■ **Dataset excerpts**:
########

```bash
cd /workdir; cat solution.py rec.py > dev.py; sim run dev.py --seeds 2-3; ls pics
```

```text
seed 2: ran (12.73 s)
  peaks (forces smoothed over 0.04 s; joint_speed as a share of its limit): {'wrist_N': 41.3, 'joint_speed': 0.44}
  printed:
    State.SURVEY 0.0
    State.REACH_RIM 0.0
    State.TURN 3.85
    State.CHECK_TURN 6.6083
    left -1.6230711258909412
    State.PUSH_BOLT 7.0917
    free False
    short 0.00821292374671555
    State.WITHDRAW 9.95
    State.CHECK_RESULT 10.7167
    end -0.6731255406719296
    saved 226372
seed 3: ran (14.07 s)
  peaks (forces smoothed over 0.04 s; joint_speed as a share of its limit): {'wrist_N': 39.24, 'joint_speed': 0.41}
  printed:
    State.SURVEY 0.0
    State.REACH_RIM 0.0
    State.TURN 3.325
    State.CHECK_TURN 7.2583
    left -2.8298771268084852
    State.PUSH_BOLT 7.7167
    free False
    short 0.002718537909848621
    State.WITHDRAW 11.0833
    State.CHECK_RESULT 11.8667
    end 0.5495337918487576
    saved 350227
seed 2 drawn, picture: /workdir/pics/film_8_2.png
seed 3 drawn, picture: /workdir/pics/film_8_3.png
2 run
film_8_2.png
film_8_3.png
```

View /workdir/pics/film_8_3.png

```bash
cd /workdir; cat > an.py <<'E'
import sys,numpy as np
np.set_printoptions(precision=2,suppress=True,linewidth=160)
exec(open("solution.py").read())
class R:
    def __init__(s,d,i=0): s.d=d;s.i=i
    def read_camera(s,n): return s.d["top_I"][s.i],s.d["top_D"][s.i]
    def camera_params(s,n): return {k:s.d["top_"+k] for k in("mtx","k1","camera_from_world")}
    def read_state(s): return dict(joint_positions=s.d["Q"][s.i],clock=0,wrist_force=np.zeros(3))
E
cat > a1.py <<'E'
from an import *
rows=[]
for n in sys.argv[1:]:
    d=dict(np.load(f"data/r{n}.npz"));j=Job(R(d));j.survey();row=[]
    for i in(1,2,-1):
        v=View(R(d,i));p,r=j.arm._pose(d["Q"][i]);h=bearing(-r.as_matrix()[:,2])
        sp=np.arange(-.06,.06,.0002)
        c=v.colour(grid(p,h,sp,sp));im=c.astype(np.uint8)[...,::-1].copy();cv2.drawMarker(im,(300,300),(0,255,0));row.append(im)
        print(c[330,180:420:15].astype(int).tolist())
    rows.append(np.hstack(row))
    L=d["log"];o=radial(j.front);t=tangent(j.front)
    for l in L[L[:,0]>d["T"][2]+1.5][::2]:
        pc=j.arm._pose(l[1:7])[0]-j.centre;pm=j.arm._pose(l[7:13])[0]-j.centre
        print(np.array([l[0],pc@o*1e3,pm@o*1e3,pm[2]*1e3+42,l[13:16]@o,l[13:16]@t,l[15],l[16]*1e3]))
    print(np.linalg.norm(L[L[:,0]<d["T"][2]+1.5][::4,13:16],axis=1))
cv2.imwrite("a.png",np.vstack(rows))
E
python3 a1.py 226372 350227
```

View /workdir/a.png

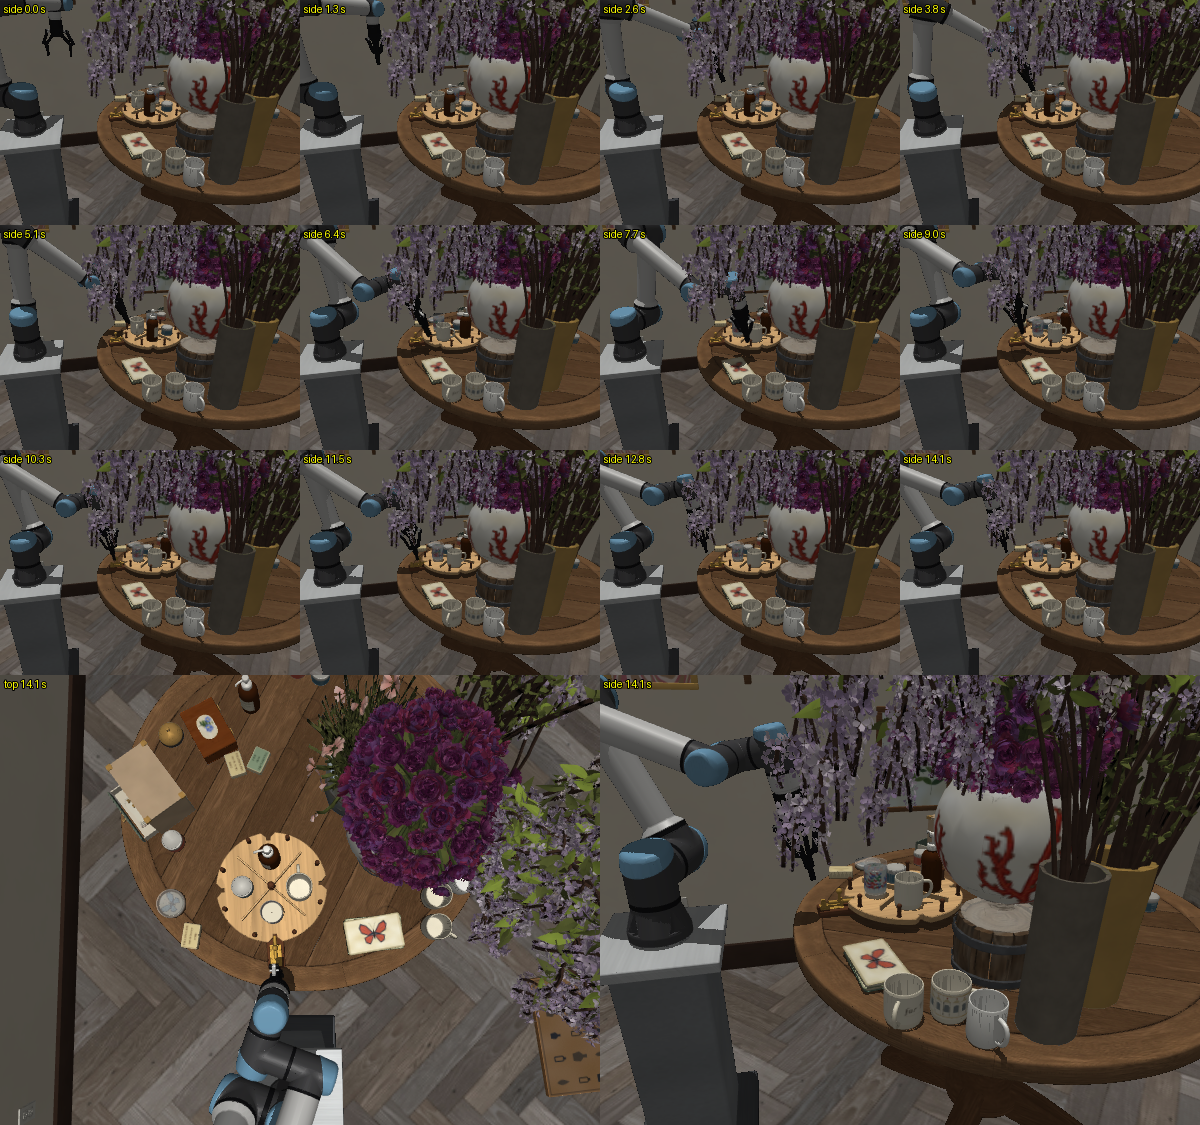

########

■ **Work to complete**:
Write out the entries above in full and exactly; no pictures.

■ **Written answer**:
```bash
cd /workdir; cat solution.py rec.py > dev.py; sim run dev.py --seeds 2-3; ls pics
```

```text
seed 2: ran (12.73 s)
  peaks (forces smoothed over 0.04 s; joint_speed as a share of its limit): {'wrist_N': 41.3, 'joint_speed': 0.44}
  printed:
    State.SURVEY 0.0
    State.REACH_RIM 0.0
    State.TURN 3.85
    State.CHECK_TURN 6.6083
    left -1.6230711258909412
    State.PUSH_BOLT 7.0917
    free False
    short 0.00821292374671555
    State.WITHDRAW 9.95
    State.CHECK_RESULT 10.7167
    end -0.6731255406719296
    saved 226372
seed 3: ran (14.07 s)
  peaks (forces smoothed over 0.04 s; joint_speed as a share of its limit): {'wrist_N': 39.24, 'joint_speed': 0.41}
  printed:
    State.SURVEY 0.0
    State.REACH_RIM 0.0
    State.TURN 3.325
    State.CHECK_TURN 7.2583
    left -2.8298771268084852
    State.PUSH_BOLT 7.7167
    free False
    short 0.002718537909848621
    State.WITHDRAW 11.0833
    State.CHECK_RESULT 11.8667
    end 0.5495337918487576
    saved 350227
seed 2 drawn, picture: /workdir/pics/film_8_2.png
seed 3 drawn, picture: /workdir/pics/film_8_3.png
2 run
film_8_2.png
film_8_3.png
```

View /workdir/pics/film_8_3.png

```bash
cd /workdir; cat > an.py <<'E'
import sys,numpy as np
np.set_printoptions(precision=2,suppress=True,linewidth=160)
exec(open("solution.py").read())
class R:
    def __init__(s,d,i=0): s.d=d;s.i=i
    def read_camera(s,n): return s.d["top_I"][s.i],s.d["top_D"][s.i]
    def camera_params(s,n): return {k:s.d["top_"+k] for k in("mtx","k1","camera_from_world")}
    def read_state(s): return dict(joint_positions=s.d["Q"][s.i],clock=0,wrist_force=np.zeros(3))
E
cat > a1.py <<'E'
from an import *
rows=[]
for n in sys.argv[1:]:
    d=dict(np.load(f"data/r{n}.npz"));j=Job(R(d));j.survey();row=[]
    for i in(1,2,-1):
        v=View(R(d,i));p,r=j.arm._pose(d["Q"][i]);h=bearing(-r.as_matrix()[:,2])
        sp=np.arange(-.06,.06,.0002)
        c=v.colour(grid(p,h,sp,sp));im=c.astype(np.uint8)[...,::-1].copy();cv2.drawMarker(im,(300,300),(0,255,0));row.append(im)
        print(c[330,180:420:15].astype(int).tolist())
    rows.append(np.hstack(row))
    L=d["log"];o=radial(j.front);t=tangent(j.front)
    for l in L[L[:,0]>d["T"][2]+1.5][::2]:
        pc=j.arm._pose(l[1:7])[0]-j.centre;pm=j.arm._pose(l[7:13])[0]-j.centre
        print(np.array([l[0],pc@o*1e3,pm@o*1e3,pm[2]*1e3+42,l[13:16]@o,l[13:16]@t,l[15],l[16]*1e3]))
    print(np.linalg.norm(L[L[:,0]<d["T"][2]+1.5][::4,13:16],axis=1))
cv2.imwrite("a.png",np.vstack(rows))
E
python3 a1.py 226372 350227
```

View /workdir/a.png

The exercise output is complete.